Ready for the RHEL world

Next Thursday, Canonical will open the internet floodgates and allow end user downloads of Ubuntu 10.04 Server Edition, the latest and perhaps most significant release for servers in the British company's six year history.

Ubuntu 10.04 is what Canonical calls a Long Term Support (LTS) release, which means Canonical guarantees it will provide updates for five years, including updates for new iron as it comes along from X64 chip bakers and server makers, security patches and updates to the Ubuntu stack. LTS releases are what most companies want when they deploy an operating system platform, and each of the prior two LTS releases have enabled Canonical to get more traction not just among Ubuntu enthusiasts (who would deploy Ubuntu Server Edition on gear with its 18-month support just fine), but with application software makers and hardware providers who want to certify the software once and sell it for many years.

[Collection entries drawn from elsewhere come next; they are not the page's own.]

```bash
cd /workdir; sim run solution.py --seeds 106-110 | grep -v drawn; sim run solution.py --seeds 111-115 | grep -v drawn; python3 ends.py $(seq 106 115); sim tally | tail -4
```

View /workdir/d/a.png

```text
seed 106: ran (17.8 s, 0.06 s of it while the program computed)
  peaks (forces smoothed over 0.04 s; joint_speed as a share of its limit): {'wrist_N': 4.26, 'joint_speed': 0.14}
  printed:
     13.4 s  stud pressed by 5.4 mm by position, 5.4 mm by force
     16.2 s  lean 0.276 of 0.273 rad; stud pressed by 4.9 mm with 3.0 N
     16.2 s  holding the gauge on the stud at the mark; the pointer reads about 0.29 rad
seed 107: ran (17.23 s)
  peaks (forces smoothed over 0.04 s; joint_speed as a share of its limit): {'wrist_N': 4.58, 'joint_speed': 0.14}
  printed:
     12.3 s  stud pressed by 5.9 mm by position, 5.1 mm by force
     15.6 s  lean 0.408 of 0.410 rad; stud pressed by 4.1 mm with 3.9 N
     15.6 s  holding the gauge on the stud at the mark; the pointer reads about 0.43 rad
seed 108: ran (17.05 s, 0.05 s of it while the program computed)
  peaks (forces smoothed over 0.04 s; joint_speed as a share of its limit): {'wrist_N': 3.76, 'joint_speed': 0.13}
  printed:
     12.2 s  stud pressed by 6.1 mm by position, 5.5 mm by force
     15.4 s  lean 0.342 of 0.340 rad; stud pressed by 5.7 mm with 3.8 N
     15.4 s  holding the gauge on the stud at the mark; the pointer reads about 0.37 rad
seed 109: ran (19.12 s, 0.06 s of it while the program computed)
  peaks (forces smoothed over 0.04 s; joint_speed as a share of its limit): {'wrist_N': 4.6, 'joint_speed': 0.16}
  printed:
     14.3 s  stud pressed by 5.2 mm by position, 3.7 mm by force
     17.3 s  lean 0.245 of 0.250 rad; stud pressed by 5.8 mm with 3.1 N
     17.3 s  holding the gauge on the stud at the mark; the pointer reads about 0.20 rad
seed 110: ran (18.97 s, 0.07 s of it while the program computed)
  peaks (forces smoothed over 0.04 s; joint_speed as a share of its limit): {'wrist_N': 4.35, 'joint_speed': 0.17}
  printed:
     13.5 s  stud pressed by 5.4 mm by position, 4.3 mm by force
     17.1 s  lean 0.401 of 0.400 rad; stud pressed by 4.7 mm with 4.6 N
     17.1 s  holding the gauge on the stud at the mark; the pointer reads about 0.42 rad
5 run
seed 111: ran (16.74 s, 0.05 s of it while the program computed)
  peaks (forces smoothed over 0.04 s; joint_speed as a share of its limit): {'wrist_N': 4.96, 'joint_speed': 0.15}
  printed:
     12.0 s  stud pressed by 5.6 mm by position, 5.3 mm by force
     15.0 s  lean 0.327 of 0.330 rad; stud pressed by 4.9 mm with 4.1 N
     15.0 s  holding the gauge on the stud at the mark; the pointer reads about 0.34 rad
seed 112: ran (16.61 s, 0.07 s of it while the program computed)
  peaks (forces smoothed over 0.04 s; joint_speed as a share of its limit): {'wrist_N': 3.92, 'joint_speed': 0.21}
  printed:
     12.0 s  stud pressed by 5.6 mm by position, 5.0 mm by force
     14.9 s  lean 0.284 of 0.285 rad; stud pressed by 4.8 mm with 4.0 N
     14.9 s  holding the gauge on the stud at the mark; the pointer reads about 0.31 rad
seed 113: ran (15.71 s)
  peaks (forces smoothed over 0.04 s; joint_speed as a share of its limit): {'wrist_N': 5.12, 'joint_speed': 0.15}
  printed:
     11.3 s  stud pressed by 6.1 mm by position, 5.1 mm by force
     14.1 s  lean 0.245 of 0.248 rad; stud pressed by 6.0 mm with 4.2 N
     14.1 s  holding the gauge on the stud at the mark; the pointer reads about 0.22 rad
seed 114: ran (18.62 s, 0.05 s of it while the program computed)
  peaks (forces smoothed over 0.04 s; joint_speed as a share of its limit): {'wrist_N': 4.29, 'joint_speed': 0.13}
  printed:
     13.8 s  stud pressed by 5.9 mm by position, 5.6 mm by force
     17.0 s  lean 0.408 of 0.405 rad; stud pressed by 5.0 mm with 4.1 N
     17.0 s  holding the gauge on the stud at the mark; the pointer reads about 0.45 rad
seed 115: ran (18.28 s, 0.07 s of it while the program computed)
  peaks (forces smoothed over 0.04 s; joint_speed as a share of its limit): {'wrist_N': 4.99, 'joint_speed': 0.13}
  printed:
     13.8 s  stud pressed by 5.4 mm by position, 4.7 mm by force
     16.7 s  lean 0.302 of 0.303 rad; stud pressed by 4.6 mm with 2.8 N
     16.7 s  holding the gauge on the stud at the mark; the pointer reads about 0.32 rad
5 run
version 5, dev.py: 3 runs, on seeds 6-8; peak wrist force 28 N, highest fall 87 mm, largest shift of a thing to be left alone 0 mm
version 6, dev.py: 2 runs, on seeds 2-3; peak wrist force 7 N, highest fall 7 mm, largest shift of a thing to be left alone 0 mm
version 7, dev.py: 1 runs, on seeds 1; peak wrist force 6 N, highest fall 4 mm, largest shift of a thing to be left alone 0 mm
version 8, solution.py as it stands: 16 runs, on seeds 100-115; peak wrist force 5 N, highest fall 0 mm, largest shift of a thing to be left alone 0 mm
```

In some respects, the LTS tag is the most important feature of the Ubuntu 10.04 Server Edition that ships on April 29.

Not that this undercuts the work the Ubuntu project and its Canonical sponsor has done to put together a modern server release that companies will want to use for a number of years in production. And it has all the latest features available from the Linux and open source communities that create software for the Linux kernel.

"This is the freshest stack available today," says Matt Zimmerman, the chief technology officer for the Ubuntu distribution at Canonical, who adds that the features Ubuntu 10.04 Server Edition are generally more up to date than the other top-tier Linux releases. (Zimmerman did not mention those others by name, but you know who you are, Red Hat and Novell and by extension CentOS and Oracle). Another difference between Ubuntu Server Edition and its peers, says Zimmerman, is that Canonical puts out the early builds, betas, and production releases as open source, compiled binaries, and AMI images for Amazon's EC2 compute cloud at the same time through each step of the process from development to release.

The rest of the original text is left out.